The pilot study was successful as parents could relate to all the questions except for “headache”, “sore throat”, “muscle aches”, “cannot get up in the morning” and “don’t feel like doing anything”, due to the young age of the patients. In some studies, the first three are removed as they are inappropriate for young children [11].

The psychometric properties of the CARIFS were satisfactory and strong support for its validity was demonstrated by the high Cronbach’s alpha. The reliability of the CARIFS was established for both internal and test-retest consistency,

The CARIFS is similar to the Wisconsin Upper Respiratory Symptom Survey (WURSS21), except that it is for use in children. The domains in the WURSS21 are similar to the CARIFS, except that the CARIFS also looks at the burden of illness on parents [13]. Shepperd S et al., in 2004, utilised the CARIFS in 178 young children with ARI, in an outpatient setting. Parents found the questionnaire easy to use. It was a valid tool in assessing functional disability and burden of illness on the family but not physiological severity as it did not correlate with physician’s assessment of severity [10]. The authors explained this discrepancy could be due to the “insensitivity” of the physician-completed visual analog scale. The other problem could also be the lack of consistency between what parents interpret as a “problem” as it is dependent on various other factors like parental anxiety level and previous experiences with illnesses. In our study, the Cronbach’s alpha was also marginally lower in the physiological or symptoms scores.

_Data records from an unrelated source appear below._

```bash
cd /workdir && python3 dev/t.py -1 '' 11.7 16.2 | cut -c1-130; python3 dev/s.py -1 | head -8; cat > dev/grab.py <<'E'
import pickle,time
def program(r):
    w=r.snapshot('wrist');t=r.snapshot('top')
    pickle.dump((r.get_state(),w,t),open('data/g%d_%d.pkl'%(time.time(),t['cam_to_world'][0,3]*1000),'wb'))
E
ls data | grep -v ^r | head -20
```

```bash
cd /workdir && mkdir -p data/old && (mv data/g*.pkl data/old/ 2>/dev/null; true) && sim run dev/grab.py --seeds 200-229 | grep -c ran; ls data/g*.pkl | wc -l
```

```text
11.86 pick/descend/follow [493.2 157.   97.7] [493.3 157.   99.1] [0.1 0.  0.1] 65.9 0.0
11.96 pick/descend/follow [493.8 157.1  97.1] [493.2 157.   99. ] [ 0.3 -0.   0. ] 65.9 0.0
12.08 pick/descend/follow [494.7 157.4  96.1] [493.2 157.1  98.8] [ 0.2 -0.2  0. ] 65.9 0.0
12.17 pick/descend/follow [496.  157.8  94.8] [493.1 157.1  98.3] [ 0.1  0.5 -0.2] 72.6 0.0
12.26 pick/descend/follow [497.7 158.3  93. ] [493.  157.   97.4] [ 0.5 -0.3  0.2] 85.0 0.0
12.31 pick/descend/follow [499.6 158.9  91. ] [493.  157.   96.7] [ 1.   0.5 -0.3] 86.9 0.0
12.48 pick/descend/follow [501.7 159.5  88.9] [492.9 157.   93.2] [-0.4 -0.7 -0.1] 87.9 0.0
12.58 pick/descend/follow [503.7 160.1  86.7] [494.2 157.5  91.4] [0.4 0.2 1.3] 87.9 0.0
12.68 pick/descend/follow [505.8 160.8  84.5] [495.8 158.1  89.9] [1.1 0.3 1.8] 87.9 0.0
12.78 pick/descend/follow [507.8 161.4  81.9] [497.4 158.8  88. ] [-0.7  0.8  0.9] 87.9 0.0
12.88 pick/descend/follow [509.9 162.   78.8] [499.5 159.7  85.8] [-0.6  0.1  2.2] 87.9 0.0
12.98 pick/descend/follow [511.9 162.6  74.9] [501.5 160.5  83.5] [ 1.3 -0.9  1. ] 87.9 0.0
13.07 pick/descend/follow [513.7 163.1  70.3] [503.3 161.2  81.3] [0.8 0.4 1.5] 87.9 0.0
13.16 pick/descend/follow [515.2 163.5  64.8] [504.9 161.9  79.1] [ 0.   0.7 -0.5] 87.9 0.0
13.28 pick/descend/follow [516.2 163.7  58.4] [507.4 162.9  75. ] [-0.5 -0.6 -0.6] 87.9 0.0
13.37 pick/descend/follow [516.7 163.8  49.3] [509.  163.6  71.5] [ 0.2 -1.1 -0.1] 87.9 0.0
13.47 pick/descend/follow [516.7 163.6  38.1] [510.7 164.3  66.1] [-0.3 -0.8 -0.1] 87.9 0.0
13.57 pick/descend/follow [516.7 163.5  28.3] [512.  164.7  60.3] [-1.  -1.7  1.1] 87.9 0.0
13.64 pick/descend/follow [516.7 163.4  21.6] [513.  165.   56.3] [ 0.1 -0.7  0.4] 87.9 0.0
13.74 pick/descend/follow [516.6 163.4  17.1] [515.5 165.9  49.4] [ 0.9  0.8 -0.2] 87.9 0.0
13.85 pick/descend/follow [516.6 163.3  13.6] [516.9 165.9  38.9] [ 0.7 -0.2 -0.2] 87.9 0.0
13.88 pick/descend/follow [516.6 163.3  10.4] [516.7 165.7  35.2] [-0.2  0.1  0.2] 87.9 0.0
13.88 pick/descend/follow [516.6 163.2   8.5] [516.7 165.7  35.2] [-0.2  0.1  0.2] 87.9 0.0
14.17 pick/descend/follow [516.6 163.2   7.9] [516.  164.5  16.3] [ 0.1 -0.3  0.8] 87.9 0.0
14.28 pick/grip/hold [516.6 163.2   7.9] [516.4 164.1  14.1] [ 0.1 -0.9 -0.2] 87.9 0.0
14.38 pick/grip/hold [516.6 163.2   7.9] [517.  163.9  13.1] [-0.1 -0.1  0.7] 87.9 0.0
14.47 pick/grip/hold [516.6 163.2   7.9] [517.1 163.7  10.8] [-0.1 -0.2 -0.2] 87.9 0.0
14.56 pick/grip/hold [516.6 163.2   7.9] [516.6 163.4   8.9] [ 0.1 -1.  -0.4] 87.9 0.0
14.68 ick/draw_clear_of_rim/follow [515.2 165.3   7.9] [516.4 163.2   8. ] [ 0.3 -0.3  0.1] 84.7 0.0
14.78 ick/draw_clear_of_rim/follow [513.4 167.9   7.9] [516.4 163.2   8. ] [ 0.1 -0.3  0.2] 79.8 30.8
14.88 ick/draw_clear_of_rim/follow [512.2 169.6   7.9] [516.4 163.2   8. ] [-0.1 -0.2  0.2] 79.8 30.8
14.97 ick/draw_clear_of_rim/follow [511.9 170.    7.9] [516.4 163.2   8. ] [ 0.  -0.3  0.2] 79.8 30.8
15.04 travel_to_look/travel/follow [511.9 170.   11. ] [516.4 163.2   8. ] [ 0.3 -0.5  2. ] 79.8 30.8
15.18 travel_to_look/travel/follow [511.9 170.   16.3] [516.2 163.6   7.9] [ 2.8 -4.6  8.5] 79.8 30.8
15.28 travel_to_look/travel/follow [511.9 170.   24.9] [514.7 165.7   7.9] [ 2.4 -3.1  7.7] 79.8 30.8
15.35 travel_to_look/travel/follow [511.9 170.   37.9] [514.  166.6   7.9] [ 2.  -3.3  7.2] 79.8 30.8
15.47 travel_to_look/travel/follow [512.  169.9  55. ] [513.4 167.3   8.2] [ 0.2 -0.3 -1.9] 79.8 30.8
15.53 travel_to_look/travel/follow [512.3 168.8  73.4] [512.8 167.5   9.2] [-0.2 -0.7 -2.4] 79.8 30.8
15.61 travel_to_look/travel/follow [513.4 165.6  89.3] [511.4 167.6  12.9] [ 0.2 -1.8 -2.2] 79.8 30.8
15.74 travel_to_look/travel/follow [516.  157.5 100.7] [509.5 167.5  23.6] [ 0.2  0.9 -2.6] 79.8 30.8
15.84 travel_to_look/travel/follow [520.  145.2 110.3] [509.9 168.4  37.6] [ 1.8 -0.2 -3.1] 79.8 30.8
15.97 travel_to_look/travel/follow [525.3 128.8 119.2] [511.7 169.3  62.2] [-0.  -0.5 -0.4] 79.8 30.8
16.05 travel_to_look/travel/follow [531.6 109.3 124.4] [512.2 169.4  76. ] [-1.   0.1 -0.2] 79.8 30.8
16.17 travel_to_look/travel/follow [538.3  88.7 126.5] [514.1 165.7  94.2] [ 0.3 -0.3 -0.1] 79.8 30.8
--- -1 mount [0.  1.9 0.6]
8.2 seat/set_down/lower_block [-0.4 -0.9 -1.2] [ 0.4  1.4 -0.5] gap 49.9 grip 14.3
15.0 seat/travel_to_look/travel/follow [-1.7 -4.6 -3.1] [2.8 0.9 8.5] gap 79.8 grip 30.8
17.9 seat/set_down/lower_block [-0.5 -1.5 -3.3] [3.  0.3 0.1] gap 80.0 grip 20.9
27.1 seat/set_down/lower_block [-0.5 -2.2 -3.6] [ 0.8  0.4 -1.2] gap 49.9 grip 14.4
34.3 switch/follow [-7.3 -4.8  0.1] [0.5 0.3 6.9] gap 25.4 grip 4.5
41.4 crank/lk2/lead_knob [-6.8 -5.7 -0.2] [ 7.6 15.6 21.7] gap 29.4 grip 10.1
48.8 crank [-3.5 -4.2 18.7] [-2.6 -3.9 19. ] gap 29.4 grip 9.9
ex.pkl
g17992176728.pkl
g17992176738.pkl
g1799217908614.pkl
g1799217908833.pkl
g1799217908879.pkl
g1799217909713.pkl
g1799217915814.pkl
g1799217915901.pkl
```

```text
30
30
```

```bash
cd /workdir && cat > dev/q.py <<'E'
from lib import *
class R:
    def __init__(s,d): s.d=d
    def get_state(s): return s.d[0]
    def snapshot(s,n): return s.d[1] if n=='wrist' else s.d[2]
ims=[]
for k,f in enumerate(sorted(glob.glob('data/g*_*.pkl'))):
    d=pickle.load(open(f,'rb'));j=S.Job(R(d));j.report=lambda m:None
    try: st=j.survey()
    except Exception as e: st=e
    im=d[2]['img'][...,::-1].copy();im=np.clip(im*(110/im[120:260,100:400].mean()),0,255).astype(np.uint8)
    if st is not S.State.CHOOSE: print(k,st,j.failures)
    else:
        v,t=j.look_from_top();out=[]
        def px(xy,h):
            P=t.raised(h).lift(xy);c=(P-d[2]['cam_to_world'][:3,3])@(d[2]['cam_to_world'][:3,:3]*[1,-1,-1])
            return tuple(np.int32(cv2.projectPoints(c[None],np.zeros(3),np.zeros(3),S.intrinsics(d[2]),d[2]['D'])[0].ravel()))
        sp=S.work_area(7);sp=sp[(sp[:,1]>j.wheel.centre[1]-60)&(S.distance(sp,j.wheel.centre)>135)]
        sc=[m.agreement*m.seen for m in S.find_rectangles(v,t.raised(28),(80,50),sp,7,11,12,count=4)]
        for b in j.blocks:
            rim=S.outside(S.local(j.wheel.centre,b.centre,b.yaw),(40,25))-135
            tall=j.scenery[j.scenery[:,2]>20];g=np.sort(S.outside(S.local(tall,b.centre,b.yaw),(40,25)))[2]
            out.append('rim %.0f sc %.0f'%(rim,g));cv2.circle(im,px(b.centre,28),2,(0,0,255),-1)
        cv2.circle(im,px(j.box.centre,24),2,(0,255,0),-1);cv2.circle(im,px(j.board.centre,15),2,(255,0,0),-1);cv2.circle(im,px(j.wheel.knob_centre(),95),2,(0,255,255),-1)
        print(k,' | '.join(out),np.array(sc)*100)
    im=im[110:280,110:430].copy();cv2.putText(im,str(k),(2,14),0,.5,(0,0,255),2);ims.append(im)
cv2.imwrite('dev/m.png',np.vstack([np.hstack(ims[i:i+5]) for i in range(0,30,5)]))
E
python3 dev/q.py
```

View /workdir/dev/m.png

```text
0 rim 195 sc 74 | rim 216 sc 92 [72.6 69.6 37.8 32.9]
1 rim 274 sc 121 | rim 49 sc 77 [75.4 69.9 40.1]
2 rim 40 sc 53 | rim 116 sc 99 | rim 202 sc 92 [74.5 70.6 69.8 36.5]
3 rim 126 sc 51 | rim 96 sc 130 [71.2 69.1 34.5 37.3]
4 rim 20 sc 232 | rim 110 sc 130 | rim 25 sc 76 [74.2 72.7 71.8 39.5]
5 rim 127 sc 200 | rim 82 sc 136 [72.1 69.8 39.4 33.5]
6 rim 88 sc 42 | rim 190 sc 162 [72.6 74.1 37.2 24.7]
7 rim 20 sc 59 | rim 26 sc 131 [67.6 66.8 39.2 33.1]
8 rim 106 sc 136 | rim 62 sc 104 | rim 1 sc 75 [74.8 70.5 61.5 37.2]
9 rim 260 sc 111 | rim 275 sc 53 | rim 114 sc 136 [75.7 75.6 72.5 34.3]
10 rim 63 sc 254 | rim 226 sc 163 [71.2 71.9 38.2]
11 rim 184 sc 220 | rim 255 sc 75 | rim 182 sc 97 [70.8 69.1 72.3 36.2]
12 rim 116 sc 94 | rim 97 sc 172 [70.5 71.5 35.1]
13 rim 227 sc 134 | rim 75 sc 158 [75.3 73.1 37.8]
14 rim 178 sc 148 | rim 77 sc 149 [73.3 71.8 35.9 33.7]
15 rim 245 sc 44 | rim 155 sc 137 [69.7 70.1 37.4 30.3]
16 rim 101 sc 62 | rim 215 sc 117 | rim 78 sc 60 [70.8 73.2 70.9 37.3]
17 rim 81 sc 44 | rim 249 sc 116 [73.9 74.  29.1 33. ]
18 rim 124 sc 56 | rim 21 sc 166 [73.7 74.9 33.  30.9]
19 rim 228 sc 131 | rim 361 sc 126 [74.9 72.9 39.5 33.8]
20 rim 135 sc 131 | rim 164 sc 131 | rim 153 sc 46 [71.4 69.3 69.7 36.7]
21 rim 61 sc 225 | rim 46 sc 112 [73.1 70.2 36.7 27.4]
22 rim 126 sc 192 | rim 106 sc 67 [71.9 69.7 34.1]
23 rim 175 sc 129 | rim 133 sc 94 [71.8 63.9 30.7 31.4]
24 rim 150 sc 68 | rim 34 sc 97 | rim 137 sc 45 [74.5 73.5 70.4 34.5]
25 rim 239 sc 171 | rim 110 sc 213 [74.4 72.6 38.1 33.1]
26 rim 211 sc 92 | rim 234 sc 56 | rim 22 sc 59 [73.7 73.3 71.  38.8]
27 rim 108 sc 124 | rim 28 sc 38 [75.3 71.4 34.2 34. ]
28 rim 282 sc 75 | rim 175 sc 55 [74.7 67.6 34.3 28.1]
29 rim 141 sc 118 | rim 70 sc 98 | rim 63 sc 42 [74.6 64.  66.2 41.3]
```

To investigate if the questionnaire was sensitive in gauging severity of illness, we correlated the duration of hospitalization before interview, assuming that the longer the treatment in hospital, the greater the improvement compared to if the child was just admitted, whereby the severity of illness would be greater. We found that the lower severity scores were seen in children who had been admitted longer. This correlation was more significant when we removed patients with co-morbities, as duration of hospitalisation may be affected by problems other than an acute respiratory problem. Although this may seem contrary to common perception, however in normal, uncomplicated cases, patients would improve as they stayed longer in hospital, as opposed to if the interview was done very shortly after admission, which would be the peak of symptoms and illness. In both the analyses, the most significant association was seen with perceived function of the child and the total mean score. This is interesting as clinically, the first observed improvement in any sick child would be the activity of the child rather than the symptoms, which may persist. This has previously been noted in other studies, that this tool is not good at detecting physiological severity but better at detecting functional disability and burden of illness on the caregiver [10].

Limitations of this study are recognised. Number of parents recruited for the test-retest could have been increased. We did not use clinical parameters other than duration of hospitalisation, as a marker of sensitivity of the questionnaire in detecting severity of illness. This is not a validation study and that is a future priority. As this is a hospital based study in only one hospital, this result may not be representative of the general population.

In conclusion, the CARIFS has been successfully translated and cross-culturally adapted into Malay, to produce a valid and reliable tool, determining severity as well as progression of respiratory illness. Parent-centered questionnaires are useful and should be an adjunct to other methods in monitoring response to treatment.